Led by the Chinese, Asian and Caspian regional national oil companies purchased half of the 10 largest deals globally in 2013, according to IHS research on energy mergers and acquisitions.
Meanwhile, oil and gas companies elsewhere shifted their focus in 2013 to developing inventories of previously acquired reserves, resources, and acreage, resulting in the nearly halving of transaction value for global oil and gas M&A deals to $136 billion—the lowest level since the 2008 recession.
IHS said the worldwide deal count dropped by 20% from a 10-year high in 2012 of more than $250 billion. However, after a sluggish first-half 2013, deal activity ramped up in the second half.
Growth in exploration and development spending brought total global upstream capital investment up 10% from 2012.
IHS noted the number of worldwide asset transactions fell nearly 15%, while the corporate deal count dropped 50%. After several large corporate takeovers of more than $10 billion in 2012, no corporate mergers surpassed $5 billion in 2013.
According to IHS, offshore and conventional onshore resources gained global M&A market share in 2013 with offshore transactions accounting for four of the 10 largest deals.
However, spending on unconventional deals plunged by more than half in 2013, to $40 billion.

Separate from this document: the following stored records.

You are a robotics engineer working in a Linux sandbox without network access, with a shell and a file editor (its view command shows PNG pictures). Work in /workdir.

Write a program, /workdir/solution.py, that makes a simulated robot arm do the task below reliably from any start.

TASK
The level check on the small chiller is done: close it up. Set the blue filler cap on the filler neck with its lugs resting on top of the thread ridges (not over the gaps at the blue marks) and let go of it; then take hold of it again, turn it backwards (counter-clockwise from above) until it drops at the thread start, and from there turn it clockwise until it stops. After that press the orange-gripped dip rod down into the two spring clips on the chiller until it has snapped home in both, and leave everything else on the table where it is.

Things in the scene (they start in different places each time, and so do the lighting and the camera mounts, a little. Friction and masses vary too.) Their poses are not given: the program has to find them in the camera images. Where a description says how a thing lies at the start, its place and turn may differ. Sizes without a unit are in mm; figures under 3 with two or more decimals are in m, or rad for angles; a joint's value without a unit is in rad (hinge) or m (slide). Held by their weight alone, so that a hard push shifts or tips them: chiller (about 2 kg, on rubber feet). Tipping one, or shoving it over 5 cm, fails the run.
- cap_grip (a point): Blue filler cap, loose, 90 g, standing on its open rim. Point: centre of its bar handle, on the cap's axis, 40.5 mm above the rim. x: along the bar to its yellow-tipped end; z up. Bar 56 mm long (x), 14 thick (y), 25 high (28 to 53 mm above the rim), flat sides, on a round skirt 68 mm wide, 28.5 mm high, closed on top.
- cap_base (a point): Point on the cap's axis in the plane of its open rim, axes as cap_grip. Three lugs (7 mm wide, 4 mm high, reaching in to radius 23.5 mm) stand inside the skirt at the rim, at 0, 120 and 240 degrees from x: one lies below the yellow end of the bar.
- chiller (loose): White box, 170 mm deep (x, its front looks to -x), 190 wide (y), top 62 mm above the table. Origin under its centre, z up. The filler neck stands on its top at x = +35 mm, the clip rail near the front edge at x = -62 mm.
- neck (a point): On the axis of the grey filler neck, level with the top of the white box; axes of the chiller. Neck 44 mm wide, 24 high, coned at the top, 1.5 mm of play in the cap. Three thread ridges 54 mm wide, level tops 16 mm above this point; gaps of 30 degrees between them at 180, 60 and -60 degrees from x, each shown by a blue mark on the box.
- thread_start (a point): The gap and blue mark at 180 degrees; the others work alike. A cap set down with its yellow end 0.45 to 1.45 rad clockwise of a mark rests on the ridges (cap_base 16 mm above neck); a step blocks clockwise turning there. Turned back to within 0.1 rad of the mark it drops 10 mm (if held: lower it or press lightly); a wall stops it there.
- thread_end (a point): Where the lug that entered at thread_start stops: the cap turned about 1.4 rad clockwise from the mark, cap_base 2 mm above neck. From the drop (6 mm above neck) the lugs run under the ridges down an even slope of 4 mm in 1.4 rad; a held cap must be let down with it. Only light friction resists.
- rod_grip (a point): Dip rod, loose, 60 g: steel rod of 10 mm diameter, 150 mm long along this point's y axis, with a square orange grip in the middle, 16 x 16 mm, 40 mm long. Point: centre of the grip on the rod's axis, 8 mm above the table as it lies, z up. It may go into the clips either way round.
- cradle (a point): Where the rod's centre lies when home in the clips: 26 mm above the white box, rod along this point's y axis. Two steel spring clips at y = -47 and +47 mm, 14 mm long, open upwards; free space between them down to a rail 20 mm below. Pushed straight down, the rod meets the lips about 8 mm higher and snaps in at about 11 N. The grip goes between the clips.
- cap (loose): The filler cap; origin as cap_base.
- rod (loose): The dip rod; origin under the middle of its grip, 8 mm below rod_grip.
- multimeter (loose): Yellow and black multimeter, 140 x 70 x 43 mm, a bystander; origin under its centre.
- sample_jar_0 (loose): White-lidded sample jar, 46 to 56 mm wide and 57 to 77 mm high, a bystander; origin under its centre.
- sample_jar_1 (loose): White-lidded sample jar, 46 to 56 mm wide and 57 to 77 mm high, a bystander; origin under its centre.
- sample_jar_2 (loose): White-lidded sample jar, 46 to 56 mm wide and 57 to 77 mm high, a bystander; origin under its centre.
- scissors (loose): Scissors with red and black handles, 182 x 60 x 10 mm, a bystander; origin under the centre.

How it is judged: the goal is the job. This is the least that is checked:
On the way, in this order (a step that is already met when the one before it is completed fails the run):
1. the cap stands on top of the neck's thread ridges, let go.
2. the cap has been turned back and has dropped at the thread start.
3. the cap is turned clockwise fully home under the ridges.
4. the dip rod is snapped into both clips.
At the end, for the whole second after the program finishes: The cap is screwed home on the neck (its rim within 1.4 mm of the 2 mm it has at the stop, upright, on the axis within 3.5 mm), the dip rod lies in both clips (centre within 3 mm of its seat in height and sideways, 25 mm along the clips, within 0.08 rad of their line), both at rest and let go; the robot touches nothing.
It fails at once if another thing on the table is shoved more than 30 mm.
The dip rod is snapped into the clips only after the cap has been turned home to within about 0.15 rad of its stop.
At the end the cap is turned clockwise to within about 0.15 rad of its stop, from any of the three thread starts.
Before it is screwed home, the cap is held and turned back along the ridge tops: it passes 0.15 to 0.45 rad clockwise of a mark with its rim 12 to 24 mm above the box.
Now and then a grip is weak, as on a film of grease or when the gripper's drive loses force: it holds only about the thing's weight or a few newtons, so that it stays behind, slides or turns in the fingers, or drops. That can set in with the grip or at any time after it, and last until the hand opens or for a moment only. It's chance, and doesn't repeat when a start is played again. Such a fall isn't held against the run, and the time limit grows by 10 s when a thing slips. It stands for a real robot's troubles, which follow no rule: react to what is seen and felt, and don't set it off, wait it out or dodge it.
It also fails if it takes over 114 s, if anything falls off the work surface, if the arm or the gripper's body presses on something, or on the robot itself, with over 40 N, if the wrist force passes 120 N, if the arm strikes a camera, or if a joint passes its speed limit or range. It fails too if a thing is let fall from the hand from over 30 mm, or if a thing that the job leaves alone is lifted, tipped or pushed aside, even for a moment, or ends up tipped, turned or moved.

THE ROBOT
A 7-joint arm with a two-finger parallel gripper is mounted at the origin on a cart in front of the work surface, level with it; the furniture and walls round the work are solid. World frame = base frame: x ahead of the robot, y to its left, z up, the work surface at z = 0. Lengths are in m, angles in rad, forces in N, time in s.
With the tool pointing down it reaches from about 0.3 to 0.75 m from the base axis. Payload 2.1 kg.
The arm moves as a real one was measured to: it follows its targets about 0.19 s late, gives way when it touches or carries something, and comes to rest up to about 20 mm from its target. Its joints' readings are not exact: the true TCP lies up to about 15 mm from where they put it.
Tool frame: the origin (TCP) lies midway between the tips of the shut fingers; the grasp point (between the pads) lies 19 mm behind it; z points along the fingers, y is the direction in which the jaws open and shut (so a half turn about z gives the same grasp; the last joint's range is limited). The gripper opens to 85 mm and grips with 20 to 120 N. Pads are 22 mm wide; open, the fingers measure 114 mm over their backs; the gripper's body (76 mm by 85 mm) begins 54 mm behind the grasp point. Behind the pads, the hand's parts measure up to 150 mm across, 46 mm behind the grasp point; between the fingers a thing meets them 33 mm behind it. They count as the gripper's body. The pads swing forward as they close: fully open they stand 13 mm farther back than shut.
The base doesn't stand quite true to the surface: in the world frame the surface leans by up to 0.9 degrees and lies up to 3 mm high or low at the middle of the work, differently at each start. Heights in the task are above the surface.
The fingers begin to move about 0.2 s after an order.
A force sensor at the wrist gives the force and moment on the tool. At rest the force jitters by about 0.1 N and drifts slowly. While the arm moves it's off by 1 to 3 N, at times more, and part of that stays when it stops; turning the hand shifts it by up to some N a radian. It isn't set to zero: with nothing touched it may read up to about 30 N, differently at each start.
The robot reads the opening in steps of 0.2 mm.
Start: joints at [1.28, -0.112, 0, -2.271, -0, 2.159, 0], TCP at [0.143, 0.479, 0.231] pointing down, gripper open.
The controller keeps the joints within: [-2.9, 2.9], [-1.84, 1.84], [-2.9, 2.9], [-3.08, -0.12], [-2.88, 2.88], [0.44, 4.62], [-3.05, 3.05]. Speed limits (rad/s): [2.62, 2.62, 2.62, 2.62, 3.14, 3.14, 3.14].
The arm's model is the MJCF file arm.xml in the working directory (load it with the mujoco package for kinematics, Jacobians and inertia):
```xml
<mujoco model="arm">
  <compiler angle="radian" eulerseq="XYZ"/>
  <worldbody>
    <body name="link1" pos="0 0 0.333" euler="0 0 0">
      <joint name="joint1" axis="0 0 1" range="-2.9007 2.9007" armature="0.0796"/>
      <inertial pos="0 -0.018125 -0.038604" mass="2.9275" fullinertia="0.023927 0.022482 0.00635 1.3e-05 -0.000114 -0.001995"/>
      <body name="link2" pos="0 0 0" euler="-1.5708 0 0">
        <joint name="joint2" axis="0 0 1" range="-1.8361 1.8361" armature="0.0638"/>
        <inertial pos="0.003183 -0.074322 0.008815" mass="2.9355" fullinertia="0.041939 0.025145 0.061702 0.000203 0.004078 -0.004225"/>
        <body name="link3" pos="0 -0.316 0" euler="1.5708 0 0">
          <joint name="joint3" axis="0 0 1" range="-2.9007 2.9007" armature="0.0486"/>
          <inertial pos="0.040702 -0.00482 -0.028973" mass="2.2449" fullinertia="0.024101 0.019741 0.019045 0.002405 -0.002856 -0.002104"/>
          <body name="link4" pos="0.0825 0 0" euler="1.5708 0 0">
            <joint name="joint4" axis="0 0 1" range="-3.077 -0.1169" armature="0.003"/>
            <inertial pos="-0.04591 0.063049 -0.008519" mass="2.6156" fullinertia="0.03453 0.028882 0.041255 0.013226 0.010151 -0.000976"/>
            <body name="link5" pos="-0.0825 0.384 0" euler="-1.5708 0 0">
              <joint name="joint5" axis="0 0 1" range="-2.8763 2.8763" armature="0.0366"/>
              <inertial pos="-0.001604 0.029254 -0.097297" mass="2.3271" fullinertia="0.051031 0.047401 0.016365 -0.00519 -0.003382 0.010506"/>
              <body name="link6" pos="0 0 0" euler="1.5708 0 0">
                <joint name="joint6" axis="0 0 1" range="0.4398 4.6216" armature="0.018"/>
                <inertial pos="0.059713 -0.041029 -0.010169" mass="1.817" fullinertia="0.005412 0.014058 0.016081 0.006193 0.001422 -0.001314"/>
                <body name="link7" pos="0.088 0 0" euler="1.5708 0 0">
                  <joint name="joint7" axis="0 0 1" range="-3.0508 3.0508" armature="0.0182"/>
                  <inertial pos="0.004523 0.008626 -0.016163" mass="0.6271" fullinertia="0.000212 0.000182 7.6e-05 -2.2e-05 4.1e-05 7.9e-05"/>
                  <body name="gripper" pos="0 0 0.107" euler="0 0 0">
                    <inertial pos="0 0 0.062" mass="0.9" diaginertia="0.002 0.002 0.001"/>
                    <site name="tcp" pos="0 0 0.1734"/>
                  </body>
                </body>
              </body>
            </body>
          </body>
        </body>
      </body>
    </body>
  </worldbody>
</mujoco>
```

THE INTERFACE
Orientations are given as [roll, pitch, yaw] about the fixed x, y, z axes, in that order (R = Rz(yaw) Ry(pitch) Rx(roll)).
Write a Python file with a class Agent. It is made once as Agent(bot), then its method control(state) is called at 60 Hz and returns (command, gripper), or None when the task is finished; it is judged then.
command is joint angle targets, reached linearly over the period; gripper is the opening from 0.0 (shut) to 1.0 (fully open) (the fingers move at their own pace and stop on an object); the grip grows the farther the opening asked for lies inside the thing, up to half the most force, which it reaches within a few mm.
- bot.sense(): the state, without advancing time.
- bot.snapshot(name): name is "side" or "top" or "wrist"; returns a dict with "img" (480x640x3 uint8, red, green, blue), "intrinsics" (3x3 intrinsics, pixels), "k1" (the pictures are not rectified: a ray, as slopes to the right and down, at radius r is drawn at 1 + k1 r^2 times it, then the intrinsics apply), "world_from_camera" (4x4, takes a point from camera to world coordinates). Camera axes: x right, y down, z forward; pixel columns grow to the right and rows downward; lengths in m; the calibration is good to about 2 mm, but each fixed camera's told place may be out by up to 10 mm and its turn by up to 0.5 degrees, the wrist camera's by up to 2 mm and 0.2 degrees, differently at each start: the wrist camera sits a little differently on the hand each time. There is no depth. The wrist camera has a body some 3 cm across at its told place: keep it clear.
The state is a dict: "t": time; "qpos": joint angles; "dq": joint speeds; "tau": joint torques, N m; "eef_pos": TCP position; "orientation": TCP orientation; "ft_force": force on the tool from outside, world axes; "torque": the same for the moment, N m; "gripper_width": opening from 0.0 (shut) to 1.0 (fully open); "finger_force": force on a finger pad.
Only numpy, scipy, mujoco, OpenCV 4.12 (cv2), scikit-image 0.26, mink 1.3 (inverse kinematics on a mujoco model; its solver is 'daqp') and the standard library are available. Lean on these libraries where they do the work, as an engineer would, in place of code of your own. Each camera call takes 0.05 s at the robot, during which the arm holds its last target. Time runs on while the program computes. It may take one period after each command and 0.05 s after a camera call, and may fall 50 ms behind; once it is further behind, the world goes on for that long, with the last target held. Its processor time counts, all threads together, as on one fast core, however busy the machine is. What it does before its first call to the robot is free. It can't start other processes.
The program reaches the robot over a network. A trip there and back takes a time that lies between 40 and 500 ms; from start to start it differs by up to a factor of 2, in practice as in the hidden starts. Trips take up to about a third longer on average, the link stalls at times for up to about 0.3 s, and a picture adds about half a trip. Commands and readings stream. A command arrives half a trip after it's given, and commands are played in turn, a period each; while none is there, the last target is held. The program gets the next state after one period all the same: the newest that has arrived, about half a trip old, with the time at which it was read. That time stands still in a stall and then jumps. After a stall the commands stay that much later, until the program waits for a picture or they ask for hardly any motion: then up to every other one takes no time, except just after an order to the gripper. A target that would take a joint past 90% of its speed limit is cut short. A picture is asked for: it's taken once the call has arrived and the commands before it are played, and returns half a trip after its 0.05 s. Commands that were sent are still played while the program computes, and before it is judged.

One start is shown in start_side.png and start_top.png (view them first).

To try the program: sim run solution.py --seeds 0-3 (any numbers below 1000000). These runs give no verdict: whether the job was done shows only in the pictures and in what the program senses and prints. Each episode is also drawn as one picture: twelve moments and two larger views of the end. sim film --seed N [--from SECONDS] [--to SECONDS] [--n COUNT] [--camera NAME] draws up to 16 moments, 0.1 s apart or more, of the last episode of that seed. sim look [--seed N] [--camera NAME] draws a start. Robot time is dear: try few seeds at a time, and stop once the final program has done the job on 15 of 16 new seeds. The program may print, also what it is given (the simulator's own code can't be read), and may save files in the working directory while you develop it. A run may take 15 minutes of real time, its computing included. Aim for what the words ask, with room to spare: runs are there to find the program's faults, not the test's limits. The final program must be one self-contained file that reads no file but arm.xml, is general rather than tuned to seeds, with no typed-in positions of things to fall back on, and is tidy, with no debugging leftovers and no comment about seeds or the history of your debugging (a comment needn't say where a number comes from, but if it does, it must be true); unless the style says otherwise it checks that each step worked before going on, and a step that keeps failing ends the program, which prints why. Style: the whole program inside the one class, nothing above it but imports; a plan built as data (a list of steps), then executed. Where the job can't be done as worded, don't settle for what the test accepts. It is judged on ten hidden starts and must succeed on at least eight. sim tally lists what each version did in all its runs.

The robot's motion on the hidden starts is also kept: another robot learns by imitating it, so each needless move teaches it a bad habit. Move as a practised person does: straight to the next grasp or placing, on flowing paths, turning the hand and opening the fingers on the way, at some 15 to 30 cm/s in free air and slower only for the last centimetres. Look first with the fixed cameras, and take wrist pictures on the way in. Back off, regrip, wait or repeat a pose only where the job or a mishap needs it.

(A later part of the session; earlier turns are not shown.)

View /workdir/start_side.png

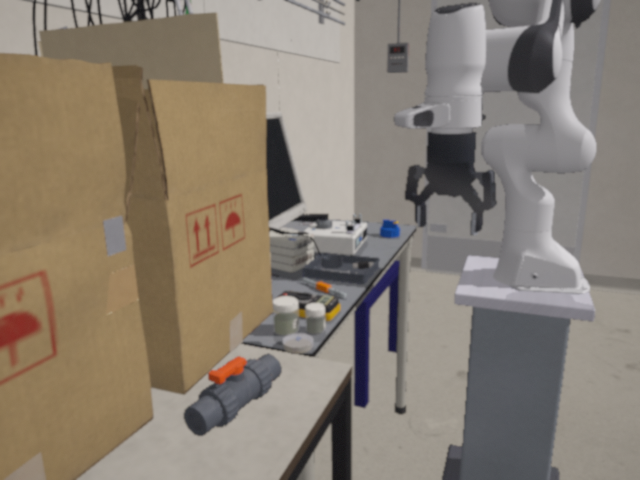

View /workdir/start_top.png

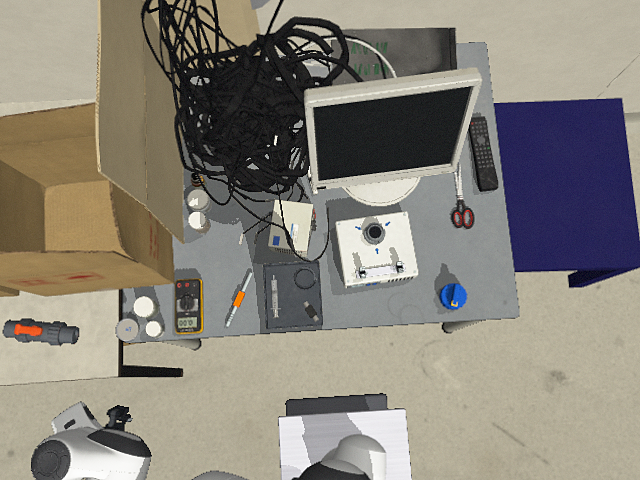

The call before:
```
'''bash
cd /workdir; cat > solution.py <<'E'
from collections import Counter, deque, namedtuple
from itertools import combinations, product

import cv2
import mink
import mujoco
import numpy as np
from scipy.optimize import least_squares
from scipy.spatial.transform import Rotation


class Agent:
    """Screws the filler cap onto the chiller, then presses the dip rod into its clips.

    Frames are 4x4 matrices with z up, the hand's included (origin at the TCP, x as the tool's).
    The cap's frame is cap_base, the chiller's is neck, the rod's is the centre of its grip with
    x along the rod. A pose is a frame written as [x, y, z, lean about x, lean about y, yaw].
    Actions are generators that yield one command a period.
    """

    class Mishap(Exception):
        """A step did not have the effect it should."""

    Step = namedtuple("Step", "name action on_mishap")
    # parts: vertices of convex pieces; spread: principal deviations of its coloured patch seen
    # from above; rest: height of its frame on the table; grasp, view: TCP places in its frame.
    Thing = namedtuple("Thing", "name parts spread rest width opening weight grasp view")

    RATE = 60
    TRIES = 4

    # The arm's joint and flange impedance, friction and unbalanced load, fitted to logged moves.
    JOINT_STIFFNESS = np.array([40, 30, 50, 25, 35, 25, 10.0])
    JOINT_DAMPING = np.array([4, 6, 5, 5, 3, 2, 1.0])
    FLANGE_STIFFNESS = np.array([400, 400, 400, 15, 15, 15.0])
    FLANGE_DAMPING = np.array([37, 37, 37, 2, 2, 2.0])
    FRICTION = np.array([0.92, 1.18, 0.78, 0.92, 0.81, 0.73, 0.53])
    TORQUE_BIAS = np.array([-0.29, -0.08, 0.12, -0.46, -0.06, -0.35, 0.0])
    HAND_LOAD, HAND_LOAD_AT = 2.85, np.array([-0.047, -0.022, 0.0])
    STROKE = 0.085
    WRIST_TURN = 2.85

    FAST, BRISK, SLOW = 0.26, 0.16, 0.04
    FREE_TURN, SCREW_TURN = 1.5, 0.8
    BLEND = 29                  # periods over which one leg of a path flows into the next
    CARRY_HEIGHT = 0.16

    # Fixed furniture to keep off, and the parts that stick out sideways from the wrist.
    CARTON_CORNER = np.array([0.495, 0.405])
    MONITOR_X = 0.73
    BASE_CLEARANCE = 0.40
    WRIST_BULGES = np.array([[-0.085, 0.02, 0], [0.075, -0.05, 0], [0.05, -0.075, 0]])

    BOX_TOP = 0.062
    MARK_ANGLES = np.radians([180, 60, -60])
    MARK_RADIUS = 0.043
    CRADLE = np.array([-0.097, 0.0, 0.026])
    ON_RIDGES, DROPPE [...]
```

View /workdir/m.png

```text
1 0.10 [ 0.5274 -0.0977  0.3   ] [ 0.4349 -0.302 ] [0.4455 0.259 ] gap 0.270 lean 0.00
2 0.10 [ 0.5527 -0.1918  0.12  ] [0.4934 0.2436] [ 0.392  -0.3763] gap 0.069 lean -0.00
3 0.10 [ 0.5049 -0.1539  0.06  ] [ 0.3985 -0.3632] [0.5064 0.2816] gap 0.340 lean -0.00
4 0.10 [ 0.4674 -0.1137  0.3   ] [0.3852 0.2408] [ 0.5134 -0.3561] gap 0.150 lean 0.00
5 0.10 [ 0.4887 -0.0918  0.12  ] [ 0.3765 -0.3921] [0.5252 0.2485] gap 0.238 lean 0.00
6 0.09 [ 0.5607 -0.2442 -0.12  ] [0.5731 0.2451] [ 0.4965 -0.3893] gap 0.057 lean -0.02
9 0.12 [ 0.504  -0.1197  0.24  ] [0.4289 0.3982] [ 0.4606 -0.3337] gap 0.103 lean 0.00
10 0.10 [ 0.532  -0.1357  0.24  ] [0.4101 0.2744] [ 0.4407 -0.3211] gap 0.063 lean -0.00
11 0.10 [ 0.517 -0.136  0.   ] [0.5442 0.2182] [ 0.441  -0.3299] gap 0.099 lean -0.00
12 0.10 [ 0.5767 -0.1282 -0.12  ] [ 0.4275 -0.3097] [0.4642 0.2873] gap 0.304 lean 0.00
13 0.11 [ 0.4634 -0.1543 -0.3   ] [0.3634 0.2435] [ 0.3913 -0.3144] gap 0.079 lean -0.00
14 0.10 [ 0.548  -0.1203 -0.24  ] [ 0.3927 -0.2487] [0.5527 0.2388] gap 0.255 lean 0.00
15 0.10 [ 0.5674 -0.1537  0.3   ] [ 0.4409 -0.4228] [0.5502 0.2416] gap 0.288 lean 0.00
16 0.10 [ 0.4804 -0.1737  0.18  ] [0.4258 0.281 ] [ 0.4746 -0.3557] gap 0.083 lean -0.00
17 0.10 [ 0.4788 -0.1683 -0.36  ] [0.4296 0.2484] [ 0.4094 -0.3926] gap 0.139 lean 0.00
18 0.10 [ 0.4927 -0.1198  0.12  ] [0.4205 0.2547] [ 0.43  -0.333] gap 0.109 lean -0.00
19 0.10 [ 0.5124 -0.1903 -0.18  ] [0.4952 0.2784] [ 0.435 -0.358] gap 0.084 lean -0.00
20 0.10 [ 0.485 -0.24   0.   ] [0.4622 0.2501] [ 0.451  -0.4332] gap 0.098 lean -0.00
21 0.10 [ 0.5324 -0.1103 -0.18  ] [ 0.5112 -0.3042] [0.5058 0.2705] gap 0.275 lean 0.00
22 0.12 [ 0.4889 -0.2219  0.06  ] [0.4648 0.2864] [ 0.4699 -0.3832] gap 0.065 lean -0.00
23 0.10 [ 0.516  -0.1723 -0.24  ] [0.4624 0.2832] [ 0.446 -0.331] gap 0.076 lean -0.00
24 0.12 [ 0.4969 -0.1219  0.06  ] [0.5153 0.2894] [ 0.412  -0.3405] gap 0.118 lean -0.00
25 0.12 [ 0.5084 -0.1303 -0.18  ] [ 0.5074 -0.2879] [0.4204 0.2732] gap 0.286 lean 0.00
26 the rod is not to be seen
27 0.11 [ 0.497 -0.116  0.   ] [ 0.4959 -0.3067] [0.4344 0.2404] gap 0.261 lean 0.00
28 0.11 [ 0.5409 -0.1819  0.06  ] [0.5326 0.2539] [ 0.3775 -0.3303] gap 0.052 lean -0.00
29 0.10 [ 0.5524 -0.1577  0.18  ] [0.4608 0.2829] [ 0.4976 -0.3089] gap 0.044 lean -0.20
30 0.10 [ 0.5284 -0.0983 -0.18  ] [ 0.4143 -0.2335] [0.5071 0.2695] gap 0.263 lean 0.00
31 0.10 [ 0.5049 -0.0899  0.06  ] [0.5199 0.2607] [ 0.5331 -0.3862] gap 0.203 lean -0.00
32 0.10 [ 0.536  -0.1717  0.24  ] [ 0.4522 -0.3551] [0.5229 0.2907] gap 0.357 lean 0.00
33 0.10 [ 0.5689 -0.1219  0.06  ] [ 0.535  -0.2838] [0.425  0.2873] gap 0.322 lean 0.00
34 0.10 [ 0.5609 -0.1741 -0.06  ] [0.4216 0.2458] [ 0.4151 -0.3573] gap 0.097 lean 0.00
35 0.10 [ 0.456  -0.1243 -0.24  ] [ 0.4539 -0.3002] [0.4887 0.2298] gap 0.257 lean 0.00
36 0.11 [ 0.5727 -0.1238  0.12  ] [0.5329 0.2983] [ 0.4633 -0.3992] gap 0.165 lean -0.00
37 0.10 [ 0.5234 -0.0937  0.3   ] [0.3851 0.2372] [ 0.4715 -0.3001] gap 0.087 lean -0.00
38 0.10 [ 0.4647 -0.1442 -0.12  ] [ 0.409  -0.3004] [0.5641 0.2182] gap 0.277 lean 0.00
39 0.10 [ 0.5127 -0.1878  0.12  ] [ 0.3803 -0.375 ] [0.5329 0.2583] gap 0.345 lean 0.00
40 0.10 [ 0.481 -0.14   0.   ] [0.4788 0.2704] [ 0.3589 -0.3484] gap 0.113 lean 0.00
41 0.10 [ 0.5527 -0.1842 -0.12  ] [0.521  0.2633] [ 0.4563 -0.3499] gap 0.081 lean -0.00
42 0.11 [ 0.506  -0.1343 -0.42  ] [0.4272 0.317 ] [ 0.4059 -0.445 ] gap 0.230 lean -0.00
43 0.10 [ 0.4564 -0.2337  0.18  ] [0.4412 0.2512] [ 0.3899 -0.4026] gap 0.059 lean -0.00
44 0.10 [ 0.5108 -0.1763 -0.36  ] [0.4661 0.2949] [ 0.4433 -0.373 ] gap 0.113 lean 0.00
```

“Following record-setting purchases of more than $200 billion on unconventional resources during the prior 3 years, varied drilling results in emerging North American basins made buyers more cautious in 2013,” said Christopher Sheehan, director of energy M&A research at IHS.
“In particular, overseas firms reduced their cross-border purchases, and oil and gas companies concentrated on exploiting the best performing areas of their vast development inventories,” Sheehan added.
Reduced North American activity
While Devon Energy Corp.’s $6 billion acquisition of Eagle Ford assets from GeoSouthern Energy Corp. marked the largest global transaction in 2013 (OGJ Online, Nov. 20, 2013), total US transaction value fell to a 5-year low in 2013 as corporate deal value hit a 10-year low, IHS found.
Unconventional resources represented half of the 10 largest deals in the US, while they were the primary target in only one of the top 20 largest global transactions.
The natural gas percentage of acquired US reserves for the year hit a 10-year low because of persistently low gas prices. Activity in the US primarily occurred in the Midcontinent, onshore Gulf Coast, and Rocky Mountain regions.
Just three of the 20 largest deals in 2013 came from North America, whose market share of worldwide transaction value fell to less than 45% from 50% in 2012, as buyers sought access to prolific international discoveries, IHS noted.
Around the world
Transactions in West and East Africa more than doubled the market share of the Africa and Middle East region to 15%. Spending in Latin America increased to 7%.
For the second consecutive year, the Russia and Caspian region represented more than 25% of global total transaction value, as Rosneft continued to expand its domestic holdings.
The combined value of transactions in Canada, Europe, and Asia comprised more than 15% of the global total, almost half of the percentage the three comprised in 2012.
The oil and liquids percentage of acquired proved reserves in North America and proved plus probable reserves outside North America, excluding the Russia and Caspian region, both remained near a 10-year high.
Total transacted 1P and 2P reserve volumes fell steeply as there were no transactions in 2013 that approached the previous year’s $60 billion purchase of Russian producer TNK-BP by Rosneft.